Help with pinyin

Hello! My name is Sandra and I’m from Sweden. I’m new at this site and I really enjoy it a lot. I’ve been learning korean and japanese for a while now, but the language I’ve been wanting to learn the most lately is mandarin chinese and that’s why I’m here. I need some help with the phrase 欢迎来到. I can’t seem to find the pinyin for it and I fint it really hard to learn the pronunciation without the western letters. The first part seem to be huan ying, but I’m not sure.

There are many Hanzi to pinyin converters on the web. I chose the first one that popped up on a google search put in your text and got the following.

huan1 ying2 lai2 dao4
huān yíng lái dào
欢 迎 来 到

The converter can be found at

http://www.frelax.com/cgi-local/pinyin/hz2py.cgi

Just use Google Translate:

You’ll see a rough Swedish translation.

Now click on “Ä” in the right bottom corner of the Chinese textbox.

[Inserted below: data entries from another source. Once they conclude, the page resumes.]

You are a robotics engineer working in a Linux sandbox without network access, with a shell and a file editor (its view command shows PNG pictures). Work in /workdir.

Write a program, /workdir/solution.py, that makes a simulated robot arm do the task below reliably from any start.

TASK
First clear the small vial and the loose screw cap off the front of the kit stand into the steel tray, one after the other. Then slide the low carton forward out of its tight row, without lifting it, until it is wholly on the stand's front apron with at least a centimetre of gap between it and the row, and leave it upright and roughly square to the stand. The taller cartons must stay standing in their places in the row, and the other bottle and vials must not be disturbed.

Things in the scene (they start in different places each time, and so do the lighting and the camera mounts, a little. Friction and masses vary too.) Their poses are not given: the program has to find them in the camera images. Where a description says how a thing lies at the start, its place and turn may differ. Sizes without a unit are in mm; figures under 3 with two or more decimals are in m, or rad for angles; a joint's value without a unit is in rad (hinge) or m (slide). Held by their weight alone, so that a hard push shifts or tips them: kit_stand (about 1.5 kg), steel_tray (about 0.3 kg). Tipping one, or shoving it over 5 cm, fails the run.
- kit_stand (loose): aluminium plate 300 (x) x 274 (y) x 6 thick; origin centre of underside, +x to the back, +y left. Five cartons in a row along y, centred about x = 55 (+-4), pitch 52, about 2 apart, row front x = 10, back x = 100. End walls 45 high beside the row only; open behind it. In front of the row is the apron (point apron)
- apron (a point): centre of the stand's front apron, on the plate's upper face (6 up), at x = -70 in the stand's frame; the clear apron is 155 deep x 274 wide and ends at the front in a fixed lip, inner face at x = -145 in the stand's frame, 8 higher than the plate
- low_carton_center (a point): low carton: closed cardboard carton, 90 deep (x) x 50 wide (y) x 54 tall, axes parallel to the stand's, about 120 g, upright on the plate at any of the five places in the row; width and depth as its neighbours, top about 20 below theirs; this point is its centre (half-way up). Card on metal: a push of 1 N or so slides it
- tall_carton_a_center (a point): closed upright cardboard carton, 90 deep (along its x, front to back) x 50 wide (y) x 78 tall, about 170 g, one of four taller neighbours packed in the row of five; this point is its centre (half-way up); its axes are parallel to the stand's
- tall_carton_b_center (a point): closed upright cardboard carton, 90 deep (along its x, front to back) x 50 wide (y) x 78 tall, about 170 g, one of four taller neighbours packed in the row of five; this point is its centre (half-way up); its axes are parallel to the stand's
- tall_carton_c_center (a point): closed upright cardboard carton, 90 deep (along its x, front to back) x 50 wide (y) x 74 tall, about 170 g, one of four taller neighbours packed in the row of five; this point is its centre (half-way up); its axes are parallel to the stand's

You’ll see the Hanyu Pinyin of the Chinese text: “Huānyíng lái dào”

Click on the loudspeaker icon, and you’ll hear it.

To learn more about Hanyu Pinyin: Pinyin – Wikipedia

I’ve used http://py.kdd.cc/ - just paste your text and click CTRL+Enter (or the button below the text), and voilà: your text pinyinized (with colour-coded tones).

Jeff, thanks for that link. Just a quick warning about it though: every time you submit data to this Chinese-only site, another web page seems to open with irrelevant advertisements. I couldn’t get Ctrl+Enter to work, but maybe that’s just my configuration.

About the color-coding of tones you refer to: as far as I can determine, the colors of the pinyin that this site produces do not denote the five distinct tones of Mandarin. Instead, the pinyin colorization on this particular site seems to indicate whether or not that character is known to be pronounced with multiple distinct tones. A clear example is 教, which may be pronounced as either jiāo (1st tone) or jiào (4th tone). Such ambivalent pronunciations are indicated on this site with pinyin transcriptions in a specific color - the default is red. As such, this is an interesting resource, because I’ve never come across a site that marks 多音漢字 up in this way.

One more caveat: the risk of using any ‘dumb’ pinyinizer tool is that some characters have multiple, totally unrelated pronunciations depending on their context. 樂, for example, can be pronounced as “yuè” (in 音樂 “yīnyuè”, music) or as “lè” (in 可樂 “kělè”, cola).

Oh, I just realized that another page seemed to open now and then (it kind of took the place of the clickable text area). Sorry about that. I’ve had good experiences from that site some years ago, at least.